Гланька быстро поцеловала Ледникова в щеку и умчалась приводить в порядок своего лорда, чтобы завтра утром Ледников мог с ним нормально проговорить. Как она сказала, главное – не дать ему надраться вечером, тогда есть шанс.
Номер был как раз такой, какие Ледников предпочитал. Дорогой, удобный, но без ненужных роскошеств, из-за которых чувствуешь себя будто в музее. Комната и спальня.
Вечер только начинался, и успеть еще можно было многое. Для начала Ледников договорился о встрече завтра утром с мистером Крейгом Вудгейтом. Встреча должна была состояться в пабе «Принц Альберт». А потом он позвонил своему студенческому приятелю Модесту Талалаеву, уже много лет жившему и работавшему в Лондоне. Несколько раз Ледников даже останавливался у него, когда был стеснен в средствах, чтобы не тратить деньги на гостиницу.
Модест был помешанным англоманом еще в студенческие годы. На первом занятии по английскому он представился преподавателю так: «Модди Талалаев». Преподаватель, измученный язвой и студенческой тупостью, поднял на него страдальческие глаза: «Модди Талалаев, значит?.. Очень приятно. А я – Харитон Петрович. Всего-навсего. Но вы уж тогда называйте себя лучше Мудди… Мне кажется, это будет и на английский манер, и больше соответствовать содержанию». Модест потом долго отдирал прилипшую к себе кличку, но любви ко всему английскому остался верен.

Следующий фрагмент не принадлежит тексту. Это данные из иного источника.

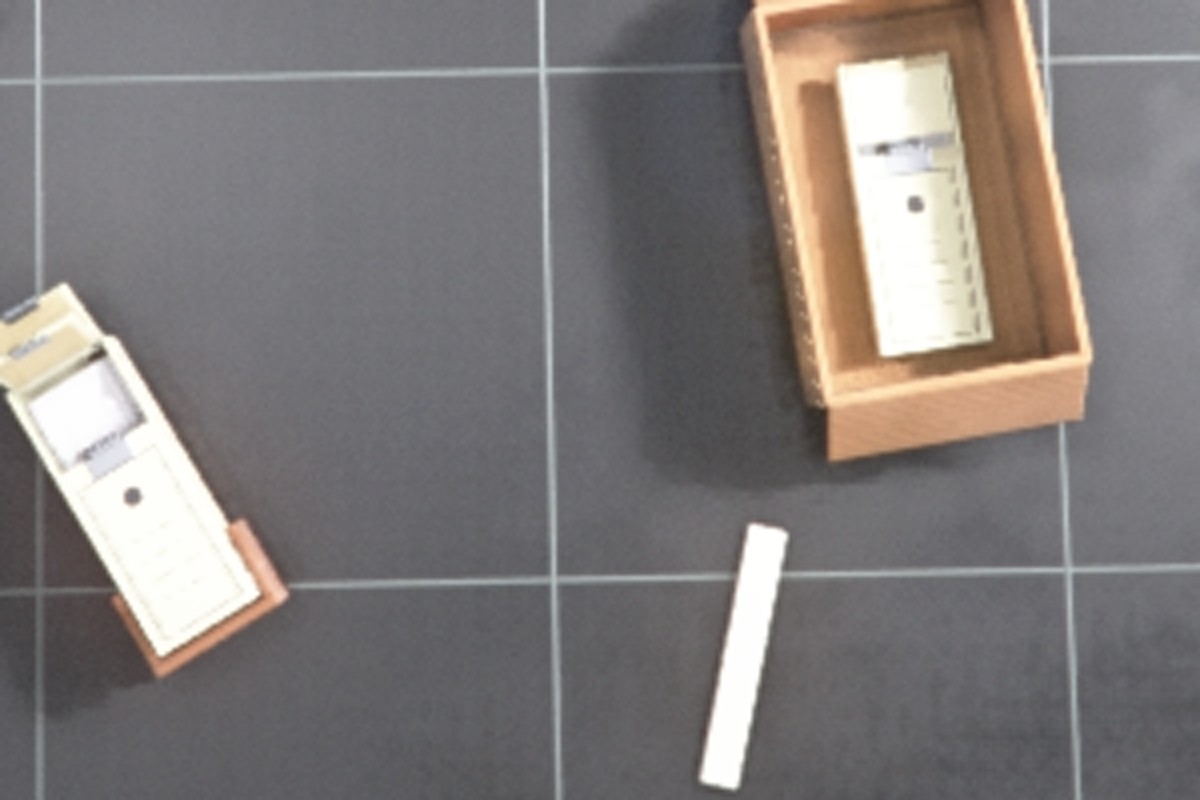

За проведенные в Лондоне годы он превратился в самого настоящего англичанина, говорящего по-русски с заметным акцентом. Но при этом Модест сберег в душе русскую удаль и даже ухарство, которые, правда, превратились в корректную английскую страсть к приключениям и экстравагантному поведению, разумеется, в свободное от работы время.
С помощью Модеста Ледников хотел посмотреть в глаза господину Энтони Кросби, материалы которого произвели на него столь сильное впечатление.

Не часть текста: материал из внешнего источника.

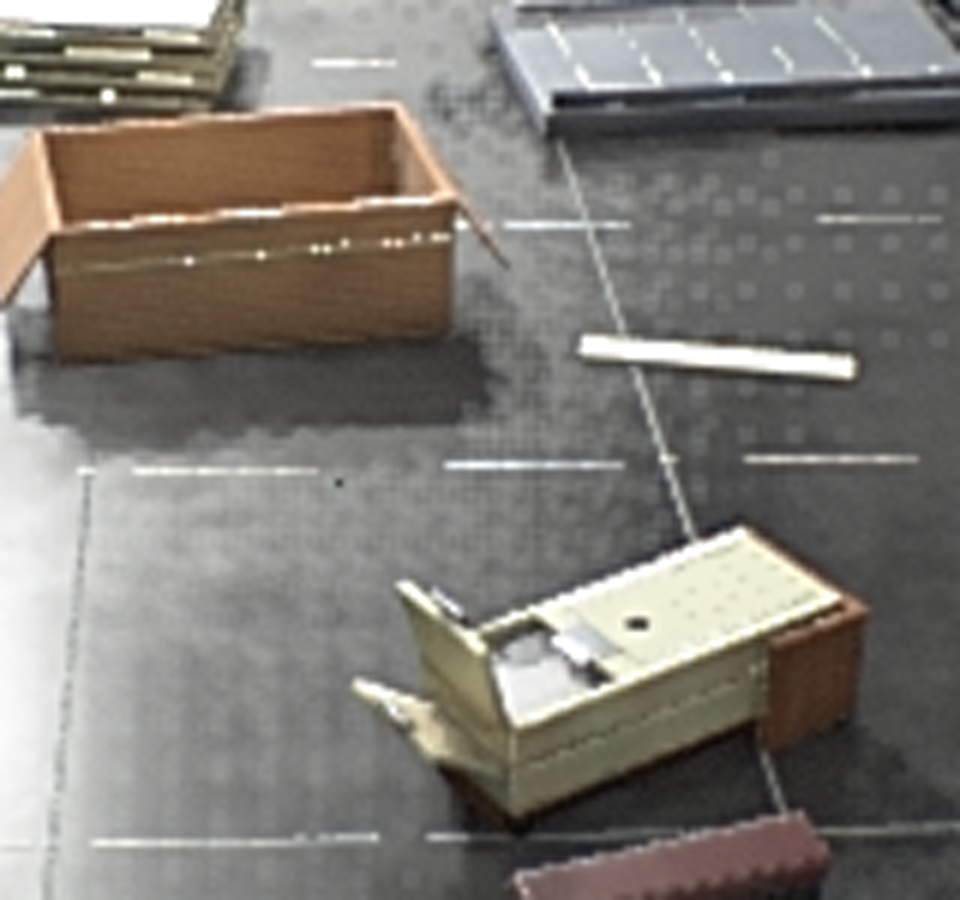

Модест понял его с полуслова. Он был в курсе скандала вокруг Гланьки. К тому же, как выяснилось, даже несколько раз имел дело с этой газетой, знал там пару человек, которые могли вывести на Кросби.
Он перезвонил минут через десять и сообщил, что сейчас господин Кросби пребывает в пабе рядом с редакцией и будет там еще, видимо, неопределенное время.
– Встречаемся у входа? – деловито осведомился Модест.
– Ты хочешь принять участие в допросе? – спросил Ледников.
– Нет, я буду стоять на стреме, – расхохотался Модест. И заговорщицки прошептал: – Ты только самое главное не забудь.
– Что именно?
– Что? Полоний, конечно! Будем этому гаду в эль полоний сыпать и тайны его мерзкие выведывать!
– Свихнулись вы тут со своим полонием! – буркнул Ледников.
– Полоний не трожь! – строго оборвал его Модест. – Для истинного лондонца это теперь святое.
У Модеста была по-детски большая голова и лицо постаревшего ребенка. На затылке начинала поблескивать аккуратная лысинка. Так как Ледников был выше его на голову, рассмотреть ее не составляло труда. Одет был Модест как истинный клерк, а в руках у него, разумеется, был зонтик-трость.
– Ну, пошли пытать? – нетерпеливо спросил Модест, даже не здороваясь. Можно было подумать, что они расстались только утром. Впрочем, последний раз они виделись летом в несусветную жару, буквально задушившую Лондон, а осенью Модест прилетал в Москву, и они вполне весело провели вечерок.
– А ты знаешь его в лицо? – спросил Ледников.
– Нет, но мне дали его словесный портрет.
Модест обожал в разговорах с Ледниковым вставлять всякие криминалистические и юридические обороты.
– Во-первых, он лысый, как коленка. Во-вторых, у него бородка типа эспаньолки. В-третьих, он будет основательно пьян. Думаю, что людей с такими приметами в этом пабе не очень много.
Модест оказался совершенно прав. Лысый мужчина с бородкой сидел за столиком у окна и был заметно выпивши. Вот только сидел он не один. Напротив него устроился какой-то блондин в легкой дубленке и что-то быстро говорил, близко наклонившись к собеседнику.